Les juges retiennent d’autre part qu’un courrier de demande de collaboration avait été adressé par le producteur du spectacle à l’éditeur des œuvres, en amont de la production du spectacle et la réponse indiquant « Nous espérons que B. trouvera une composition appropriée dans le catalogue existant de chansons (…) » constituait une autorisation de principe à voir le spectacle équestre sonorisé par des chansons choisies au sein du catalogue de l’auteur.
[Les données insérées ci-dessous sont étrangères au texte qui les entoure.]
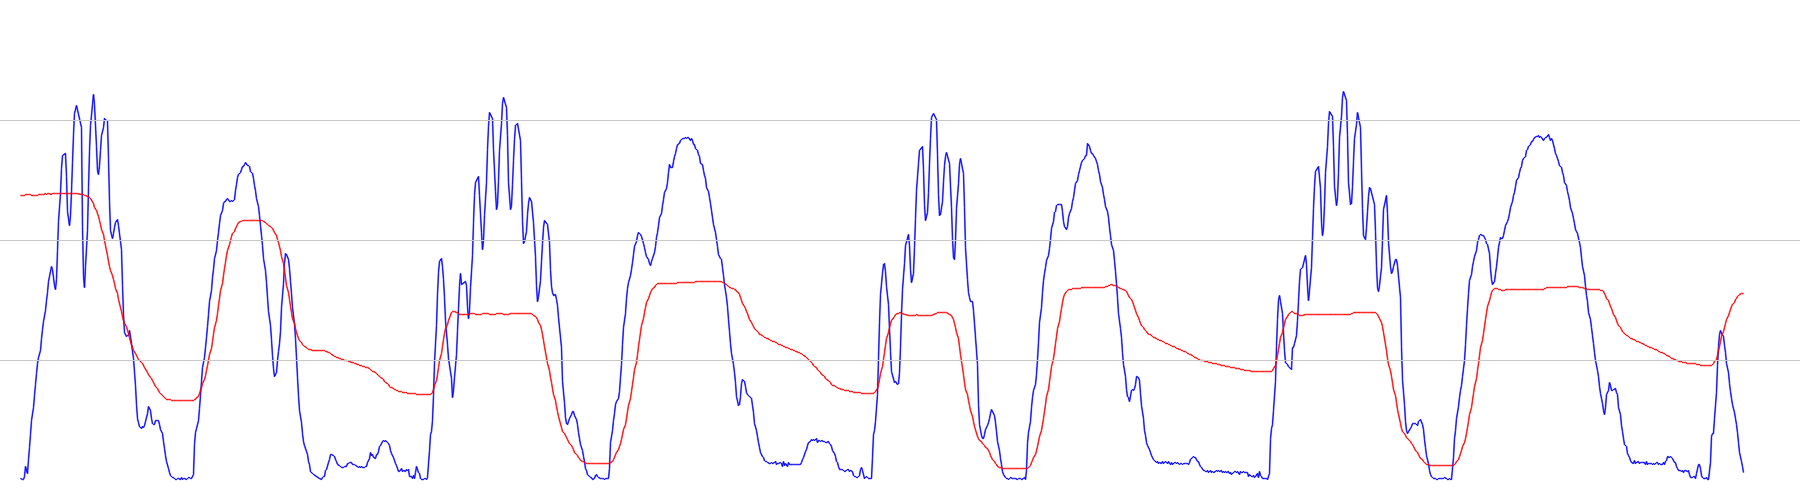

La Cour écarte également la qualification d’adaptation. Tout en soulignant que la partie musicale du spectacle, spécialement les chansons litigieuses, jouait un rôle majeur dans la façon dont les scènes étaient perçues et interprétées par le spectateur, la Cour juge que cette partie musicale demeurait néanmoins dissociable de l’aspect visuel et artistique du spectacle équestre dans lequel elle est incorporée. Selon la Cour, les chansons sont distinctes et individualisables au sein du spectacle équestre proprement dit, composé de scènes mêlant chevaux et interprètes. Les œuvres sont alors reproduites dans leur nature première d’œuvres musicales sans changer de genre en raison de la nature de l’œuvre seconde. La Cour rejette également la qualification d’adaptation au motif que le DVD du spectacle avait pu être commercialisé sans aucun des titres revendiqués, à la suite de l’interdiction exprimée par les éditeurs desdits titres.

Sur le fondement des droits moraux d’auteur, la Cour souligne que l’appréciation des atteintes portées à ces droits doit se faire en tenant compte de la liberté de l’auteur du spectacle litigieux.  
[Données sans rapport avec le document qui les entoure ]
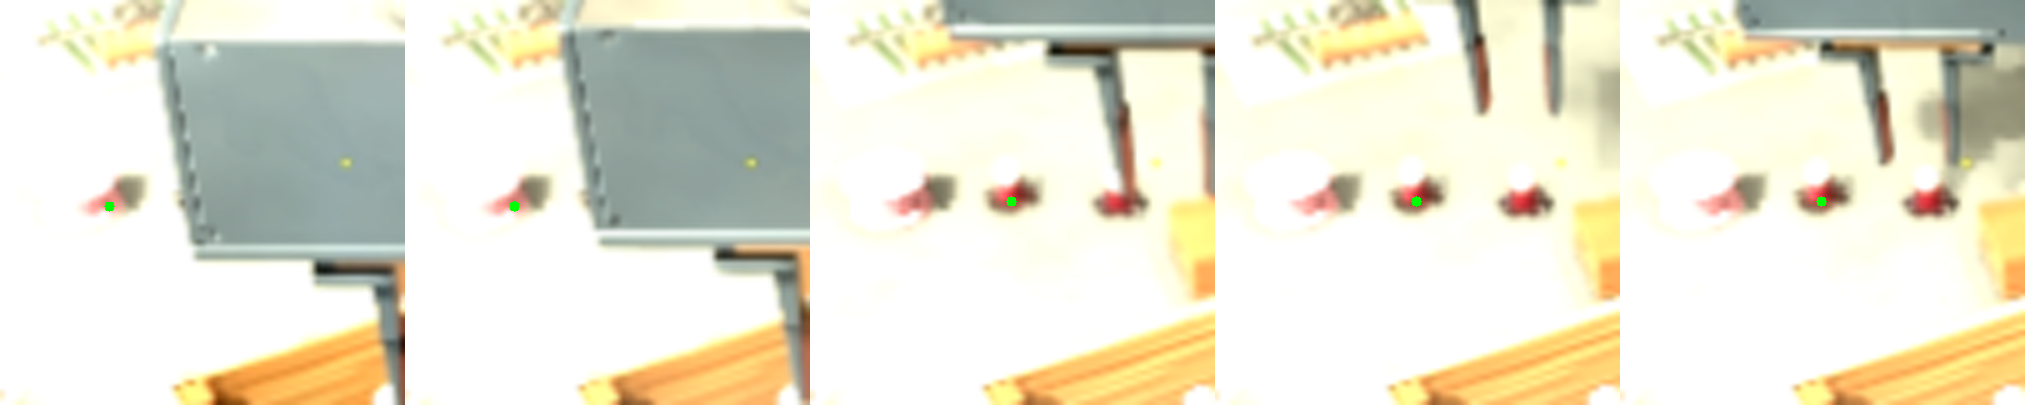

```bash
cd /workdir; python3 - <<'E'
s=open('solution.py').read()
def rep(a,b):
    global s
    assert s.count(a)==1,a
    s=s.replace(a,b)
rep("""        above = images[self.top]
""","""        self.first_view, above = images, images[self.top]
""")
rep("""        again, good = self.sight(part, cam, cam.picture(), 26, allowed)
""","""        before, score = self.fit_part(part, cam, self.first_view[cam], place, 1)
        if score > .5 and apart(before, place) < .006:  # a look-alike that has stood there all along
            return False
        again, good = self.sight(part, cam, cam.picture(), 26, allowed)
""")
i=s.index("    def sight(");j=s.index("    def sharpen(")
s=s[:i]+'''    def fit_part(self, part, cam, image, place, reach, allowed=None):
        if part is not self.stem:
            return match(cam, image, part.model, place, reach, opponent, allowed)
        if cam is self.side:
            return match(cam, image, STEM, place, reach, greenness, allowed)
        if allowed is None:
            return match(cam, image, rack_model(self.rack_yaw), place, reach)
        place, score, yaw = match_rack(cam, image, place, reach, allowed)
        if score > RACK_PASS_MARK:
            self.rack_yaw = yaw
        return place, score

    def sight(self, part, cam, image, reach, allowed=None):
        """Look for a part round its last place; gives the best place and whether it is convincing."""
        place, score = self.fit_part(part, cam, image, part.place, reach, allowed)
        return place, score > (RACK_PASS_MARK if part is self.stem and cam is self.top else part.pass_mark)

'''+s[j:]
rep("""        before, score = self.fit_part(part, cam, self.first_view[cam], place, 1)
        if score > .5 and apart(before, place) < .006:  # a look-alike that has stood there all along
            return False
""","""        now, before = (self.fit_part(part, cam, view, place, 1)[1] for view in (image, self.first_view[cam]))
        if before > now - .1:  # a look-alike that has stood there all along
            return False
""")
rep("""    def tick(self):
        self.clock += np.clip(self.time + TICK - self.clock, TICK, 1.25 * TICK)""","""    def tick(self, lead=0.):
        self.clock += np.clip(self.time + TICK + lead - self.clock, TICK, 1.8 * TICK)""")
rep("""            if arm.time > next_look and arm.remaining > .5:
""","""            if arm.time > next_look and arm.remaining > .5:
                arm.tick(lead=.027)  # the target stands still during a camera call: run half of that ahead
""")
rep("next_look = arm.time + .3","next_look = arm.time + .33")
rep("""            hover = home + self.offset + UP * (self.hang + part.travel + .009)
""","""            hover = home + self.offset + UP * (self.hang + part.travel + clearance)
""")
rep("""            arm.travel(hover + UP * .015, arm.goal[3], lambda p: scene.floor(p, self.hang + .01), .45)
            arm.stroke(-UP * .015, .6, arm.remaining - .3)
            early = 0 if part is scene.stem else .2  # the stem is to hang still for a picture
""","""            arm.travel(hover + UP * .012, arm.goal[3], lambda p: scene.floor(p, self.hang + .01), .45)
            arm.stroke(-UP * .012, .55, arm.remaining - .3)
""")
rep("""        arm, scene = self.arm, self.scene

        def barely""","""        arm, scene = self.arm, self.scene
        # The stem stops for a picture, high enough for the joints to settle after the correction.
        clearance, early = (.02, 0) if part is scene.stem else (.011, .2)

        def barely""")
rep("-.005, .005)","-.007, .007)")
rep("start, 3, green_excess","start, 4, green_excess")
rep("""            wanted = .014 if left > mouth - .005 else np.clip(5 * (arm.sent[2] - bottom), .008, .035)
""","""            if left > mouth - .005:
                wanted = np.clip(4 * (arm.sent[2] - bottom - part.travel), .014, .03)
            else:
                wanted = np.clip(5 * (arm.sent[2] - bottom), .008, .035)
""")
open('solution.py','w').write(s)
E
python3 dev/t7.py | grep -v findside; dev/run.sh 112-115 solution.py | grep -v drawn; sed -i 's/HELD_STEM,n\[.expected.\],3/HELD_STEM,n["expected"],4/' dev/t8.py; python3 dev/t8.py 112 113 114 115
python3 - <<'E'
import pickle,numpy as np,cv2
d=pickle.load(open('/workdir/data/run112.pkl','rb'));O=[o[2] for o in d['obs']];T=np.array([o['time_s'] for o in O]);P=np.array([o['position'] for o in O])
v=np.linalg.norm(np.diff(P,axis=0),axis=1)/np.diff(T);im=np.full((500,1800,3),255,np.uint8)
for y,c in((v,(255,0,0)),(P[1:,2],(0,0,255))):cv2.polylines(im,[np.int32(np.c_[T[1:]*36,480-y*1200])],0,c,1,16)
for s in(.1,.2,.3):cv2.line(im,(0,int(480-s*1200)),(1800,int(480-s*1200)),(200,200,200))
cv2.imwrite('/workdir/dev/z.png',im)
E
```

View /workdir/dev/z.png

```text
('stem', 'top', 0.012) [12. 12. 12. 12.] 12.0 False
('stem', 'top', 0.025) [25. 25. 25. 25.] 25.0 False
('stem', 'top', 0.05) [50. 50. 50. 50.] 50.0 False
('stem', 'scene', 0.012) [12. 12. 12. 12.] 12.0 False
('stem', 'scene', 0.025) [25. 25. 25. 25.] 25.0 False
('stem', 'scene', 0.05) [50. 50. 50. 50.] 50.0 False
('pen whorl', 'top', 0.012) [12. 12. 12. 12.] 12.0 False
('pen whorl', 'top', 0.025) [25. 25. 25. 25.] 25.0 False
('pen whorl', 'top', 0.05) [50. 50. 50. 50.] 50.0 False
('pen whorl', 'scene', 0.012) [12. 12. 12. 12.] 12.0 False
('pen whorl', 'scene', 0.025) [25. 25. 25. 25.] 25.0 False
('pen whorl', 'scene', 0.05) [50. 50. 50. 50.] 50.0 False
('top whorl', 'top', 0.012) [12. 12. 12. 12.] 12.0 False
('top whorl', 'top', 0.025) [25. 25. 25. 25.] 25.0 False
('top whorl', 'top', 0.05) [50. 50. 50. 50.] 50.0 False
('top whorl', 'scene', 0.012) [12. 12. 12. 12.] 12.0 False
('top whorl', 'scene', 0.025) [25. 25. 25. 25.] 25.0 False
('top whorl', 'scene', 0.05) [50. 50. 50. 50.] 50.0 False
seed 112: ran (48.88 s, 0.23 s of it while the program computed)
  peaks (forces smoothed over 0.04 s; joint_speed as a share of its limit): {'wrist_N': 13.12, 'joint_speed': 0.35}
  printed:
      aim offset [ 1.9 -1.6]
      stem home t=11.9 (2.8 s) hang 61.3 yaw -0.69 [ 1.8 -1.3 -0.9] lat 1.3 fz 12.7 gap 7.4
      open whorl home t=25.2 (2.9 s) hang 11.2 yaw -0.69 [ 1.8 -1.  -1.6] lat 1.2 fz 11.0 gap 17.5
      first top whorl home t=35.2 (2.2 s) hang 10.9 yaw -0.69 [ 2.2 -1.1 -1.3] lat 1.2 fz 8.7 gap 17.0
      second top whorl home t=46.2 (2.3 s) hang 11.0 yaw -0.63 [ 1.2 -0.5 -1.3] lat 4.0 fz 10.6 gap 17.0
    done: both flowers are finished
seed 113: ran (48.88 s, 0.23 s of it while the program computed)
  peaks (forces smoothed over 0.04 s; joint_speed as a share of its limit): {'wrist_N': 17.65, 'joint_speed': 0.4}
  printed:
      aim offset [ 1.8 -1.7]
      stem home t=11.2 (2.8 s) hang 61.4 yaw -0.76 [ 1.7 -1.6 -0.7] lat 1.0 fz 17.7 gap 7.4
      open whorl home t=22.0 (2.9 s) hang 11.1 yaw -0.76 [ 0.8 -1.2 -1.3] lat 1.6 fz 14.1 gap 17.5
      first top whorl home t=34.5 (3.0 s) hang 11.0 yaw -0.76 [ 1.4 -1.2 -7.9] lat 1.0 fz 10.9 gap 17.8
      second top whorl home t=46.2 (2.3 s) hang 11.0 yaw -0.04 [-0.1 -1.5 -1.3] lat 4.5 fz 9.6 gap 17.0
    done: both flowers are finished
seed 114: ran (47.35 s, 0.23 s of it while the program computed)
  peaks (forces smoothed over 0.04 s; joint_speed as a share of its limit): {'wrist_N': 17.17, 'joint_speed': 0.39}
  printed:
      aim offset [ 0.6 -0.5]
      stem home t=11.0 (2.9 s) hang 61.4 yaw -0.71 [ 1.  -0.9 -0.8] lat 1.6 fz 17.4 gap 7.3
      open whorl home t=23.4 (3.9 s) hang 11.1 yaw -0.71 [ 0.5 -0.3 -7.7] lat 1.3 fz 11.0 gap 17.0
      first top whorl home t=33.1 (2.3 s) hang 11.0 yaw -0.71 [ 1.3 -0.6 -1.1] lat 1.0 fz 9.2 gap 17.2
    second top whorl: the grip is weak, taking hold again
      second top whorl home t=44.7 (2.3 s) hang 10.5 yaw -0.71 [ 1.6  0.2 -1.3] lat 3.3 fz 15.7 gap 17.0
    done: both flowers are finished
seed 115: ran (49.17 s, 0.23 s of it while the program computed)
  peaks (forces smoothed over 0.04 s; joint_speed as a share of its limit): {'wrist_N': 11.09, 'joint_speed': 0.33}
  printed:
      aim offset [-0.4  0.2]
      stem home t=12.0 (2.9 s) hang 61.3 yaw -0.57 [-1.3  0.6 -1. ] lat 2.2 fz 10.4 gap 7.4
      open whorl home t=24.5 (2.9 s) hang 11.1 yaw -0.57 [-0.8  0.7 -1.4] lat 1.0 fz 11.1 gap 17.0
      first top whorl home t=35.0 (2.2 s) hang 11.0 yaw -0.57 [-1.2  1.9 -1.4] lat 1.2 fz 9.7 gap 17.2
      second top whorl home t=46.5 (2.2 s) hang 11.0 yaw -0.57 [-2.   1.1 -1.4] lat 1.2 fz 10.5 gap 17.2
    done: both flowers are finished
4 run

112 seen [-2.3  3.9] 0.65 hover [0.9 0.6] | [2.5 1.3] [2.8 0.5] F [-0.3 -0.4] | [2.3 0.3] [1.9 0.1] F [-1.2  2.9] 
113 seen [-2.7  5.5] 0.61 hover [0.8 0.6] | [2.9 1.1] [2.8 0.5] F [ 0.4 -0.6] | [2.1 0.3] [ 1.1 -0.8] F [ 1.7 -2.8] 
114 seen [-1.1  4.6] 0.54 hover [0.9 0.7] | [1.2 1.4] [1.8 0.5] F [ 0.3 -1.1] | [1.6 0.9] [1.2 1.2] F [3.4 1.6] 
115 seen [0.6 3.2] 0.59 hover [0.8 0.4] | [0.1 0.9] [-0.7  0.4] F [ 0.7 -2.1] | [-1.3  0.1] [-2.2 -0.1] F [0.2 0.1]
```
Après avoir noté la notoriété du producteur du spectacle et la qualité artistique de celui-ci, elle juge que la recherche du juste équilibre des intérêts et droits en présence conduit à rejeter l’atteinte invoquée au droit moral d’auteur dans le cadre des représentations du spectacle.

Pour des motifs identiques, l’atteinte au droit moral de l’artiste-interprète est rejetée.

Enfin, il est partiellement fait droit à la demande formée par l’auteur en sa qualité de producteur des enregistrements sur le fondement de ses droits voisins. Après avoir justifié de ses droits sur les cinq enregistrements litigieux, il contestait que la SCPP ait pu donner une autorisation de diffusion pour 3 d’entre eux. Bien que la SCPP ait reconnu a posteriori que les enregistrements n’appartenaient effectivement pas à son répertoire, la Cour retient que la demande n’est pas fondée s’agissant d’enregistrements pour lesquels le producteur avait néanmoins perçu de la SCPP la rémunération au titre de la sonorisation des spectacles, celle-ci garantissant en outre le producteur du spectacle contre tous recours. En revanche, pour deux des enregistrements, le producteur de spectacle est condamné au titre de la violation des droits voisins d’artiste-interprète et de producteur phonographique pour avoir reproduit et diffusé, sans autorisation, les enregistrements phonographiques dans le spectacle.